Monday, March 14, 2011

white day double-dip

the hardest part is not eating them
It's White Day here in Japan and for those not in the know that means a second round of Valentines-esque candy and gift giving. Whereas Valentines Day has girls giving their favorite boys (or office women their fascist bosses) chocolates, White Day is the day - held one month later on March 14th - when boys are supposed to give back. This year on Valentines, in defiance of gender and for the betterment of food practices in general, we had celebrated with chocolate cakes and brownies of various kinds given wantonly to both sexes. So for White Day, I decided to go with a more intimate, classic double-dipped strawberry. The white chocolate makes them legit for this holiday, I think, but I'm a little shaky on the rules. At any rate, Valentines and White Day must be a powerful incentive in Japan for buying chocolate - between these two holidays, Japanese chocolate manufacturers make fifty percent of their annual profits. Oh by the way, these were paired with an Asti Spumante, which went over very nicely.

Saturday, March 12, 2011

salad in a dress

Most salad dressings are, essentially, acid and oil. I’m only saying ‘most’ to guard myself from the inevitable “don’t you mean vinaigrettes”-s and “my favorite dressing is mayonnaise”-s. Anyway since there are many of both acids and oils, endless arrays of combinations can be made to spice up any old leaf into something unique - without the nasty preservatives and unnecessaries store-bought varieties contain. Consider the following list:

Acids                                         Oils
Lemon juice                              olive oil
Apple vinegar                            grape seed oil
Red wine vinegar                       flax oil
Balsamic vinegar                        sesame oil
Rice vinegar                              chili oil
Grapefruit juice                         avocado oil

This is by no means exhaustive since there are an amazing amount of oils, vinegars, and other acids (think citrus fruit) available these days. Just mix and match - even doing it at random is bound to give you something more interesting than a bottle would. It’s like those old toys where you could rotate the alligator head onto the dog body.
give him the alligator head!

For the ratio, I seem to recall reading a Jamie Oliver book that mentioned 3 to 1 oil to acid, but basically you just want more oil than acid. There’s 2 ways to mix these guys together, since the oil will separate if you just pour them together.

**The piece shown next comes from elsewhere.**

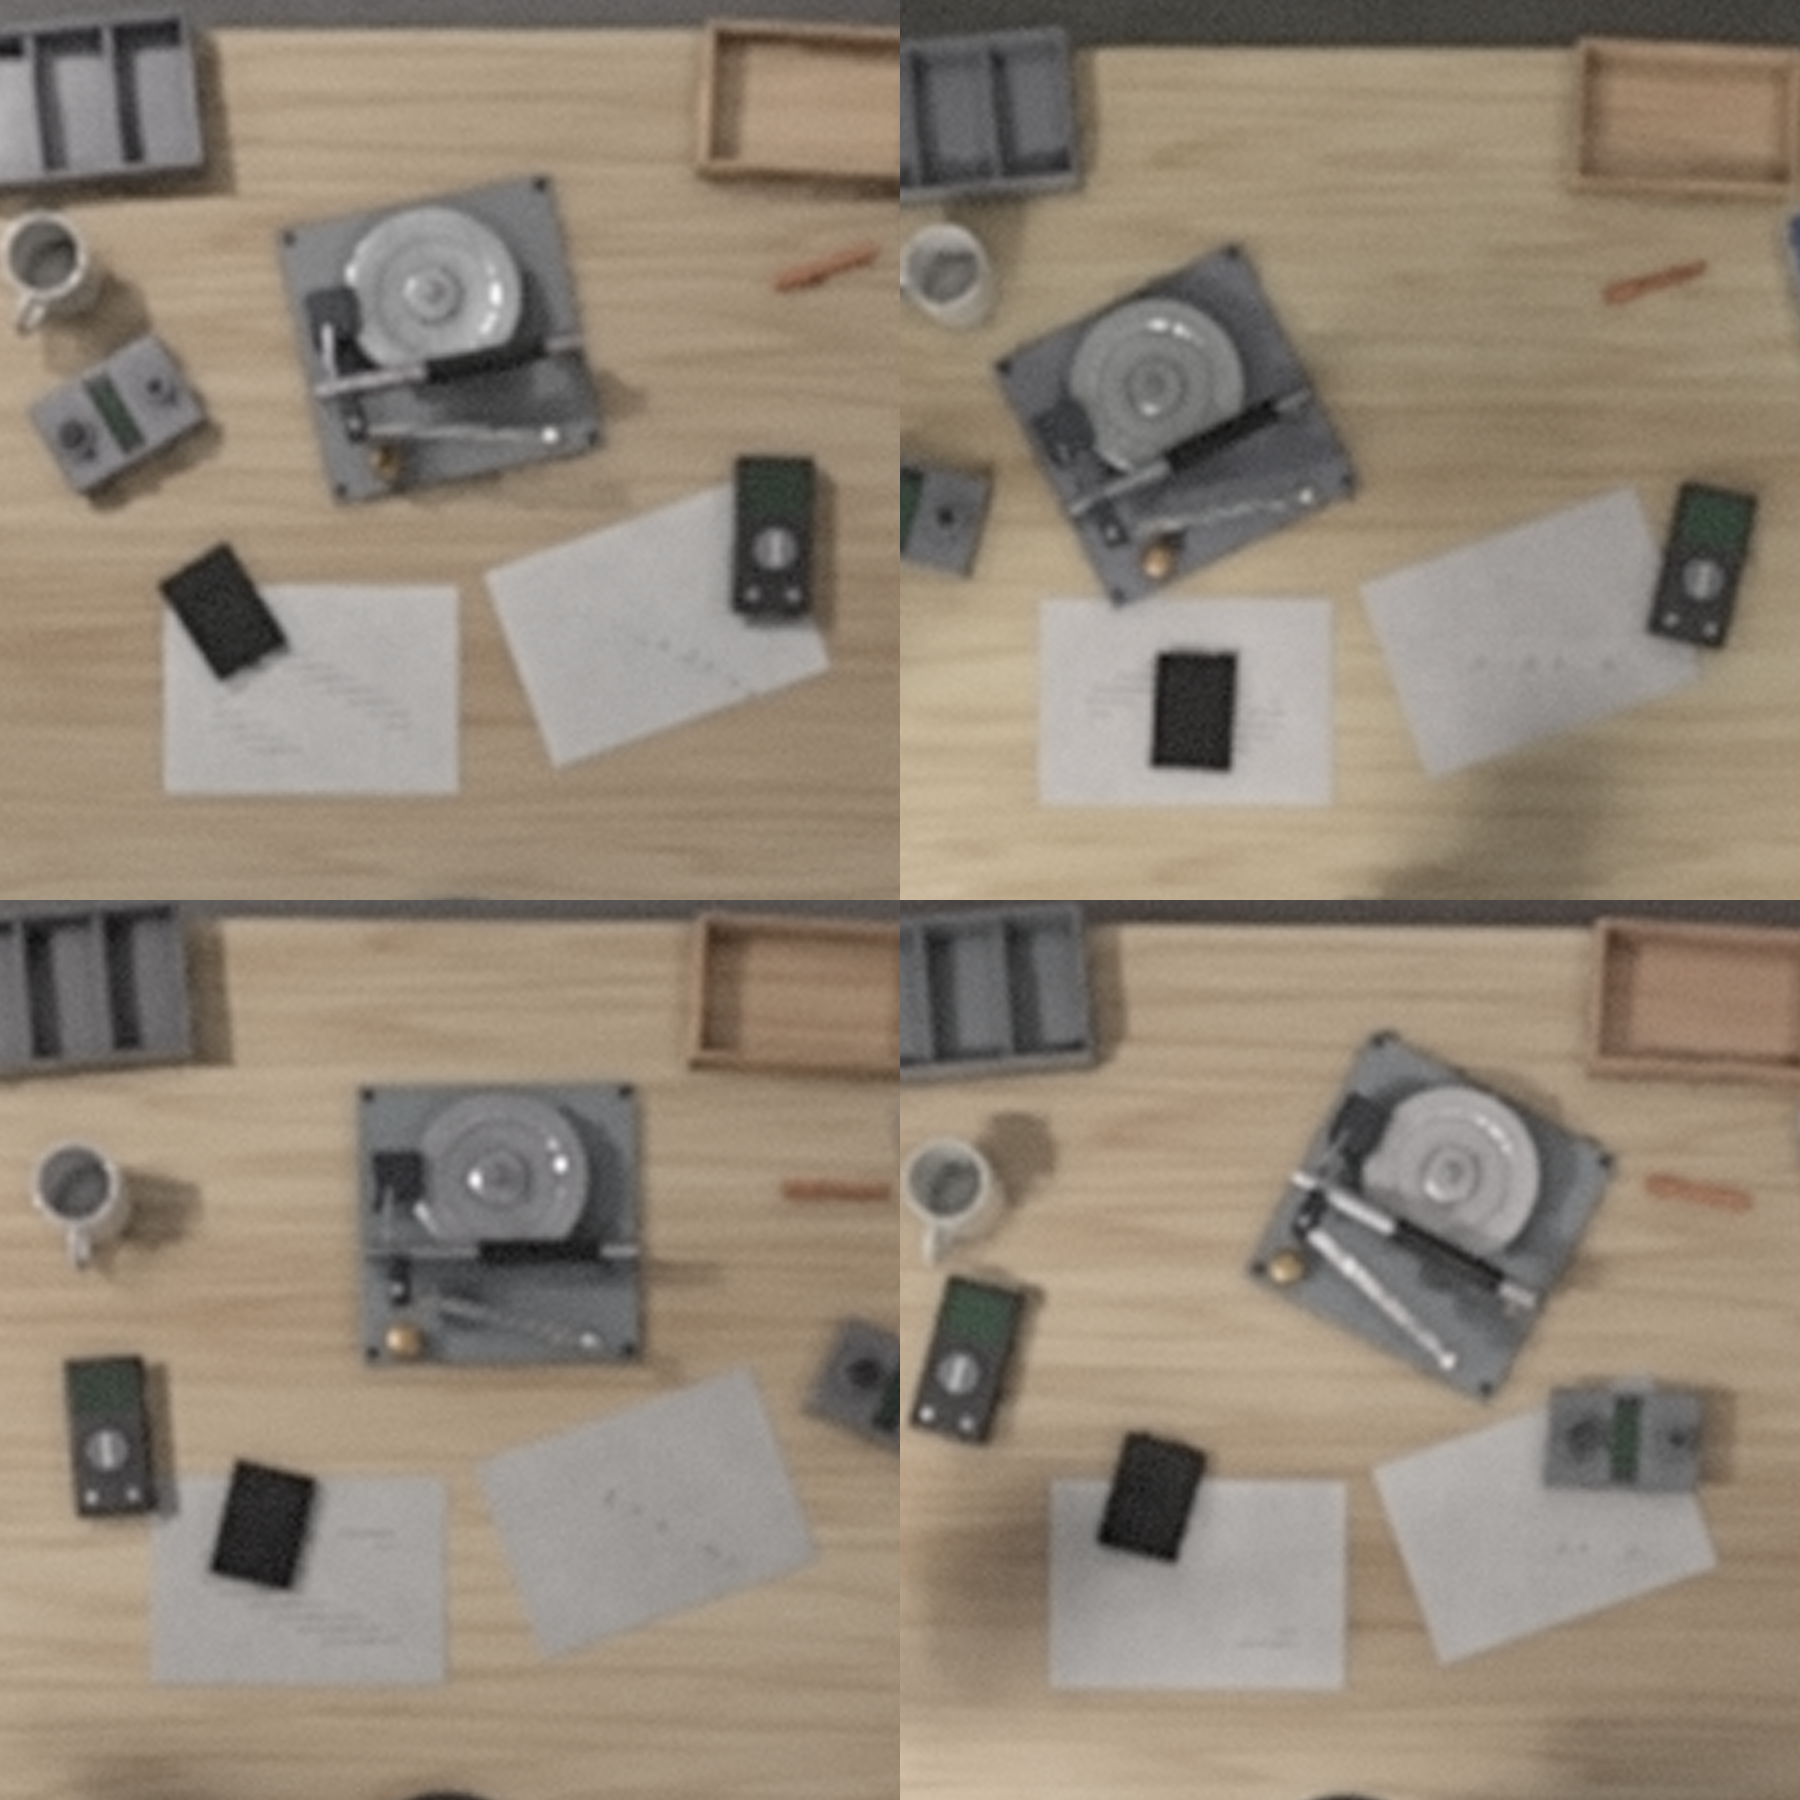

Method 1 – broken vinaigrette style
Pour your acid first into a jar (one that has a lid), then pour in your oil. If you use a clear jar it’s easy to measure the ratio. All you have to do then is shake it like a paint can (or a James Bond-style cocktail?) until it comes together. Use it immediately after shaking and you’re solid.  Wait and it’ll separate again.

Method 2 – emulsified stylin’
Again pour in your acid first. This time, slowly, as slowly as you can, pour a constant thin stream of oil in with one hand while whisking with the other hand. This might take a bit of practice but the result is beautiful – emulsification means the dressing becomes one inseparable liquid. Good cheat is to do this in a blender, then it’s hands-free.

The last thing here, of course, is seasoning. You’ll want some salt: I really recommend sea salt or mineral salt – not baking salt – something tasty. For fancy flavors feel free to chop up herbs (anything – basil, dill, cilantro, fennel, even dried stuff will work), finely mince up vegetables (onions, shallots, bell peppers), or get creative (chervil + sherry wine vinegar + strawberry jam = kitchen magic).
After this, you won’t need to eat the same salad twice. Get creative!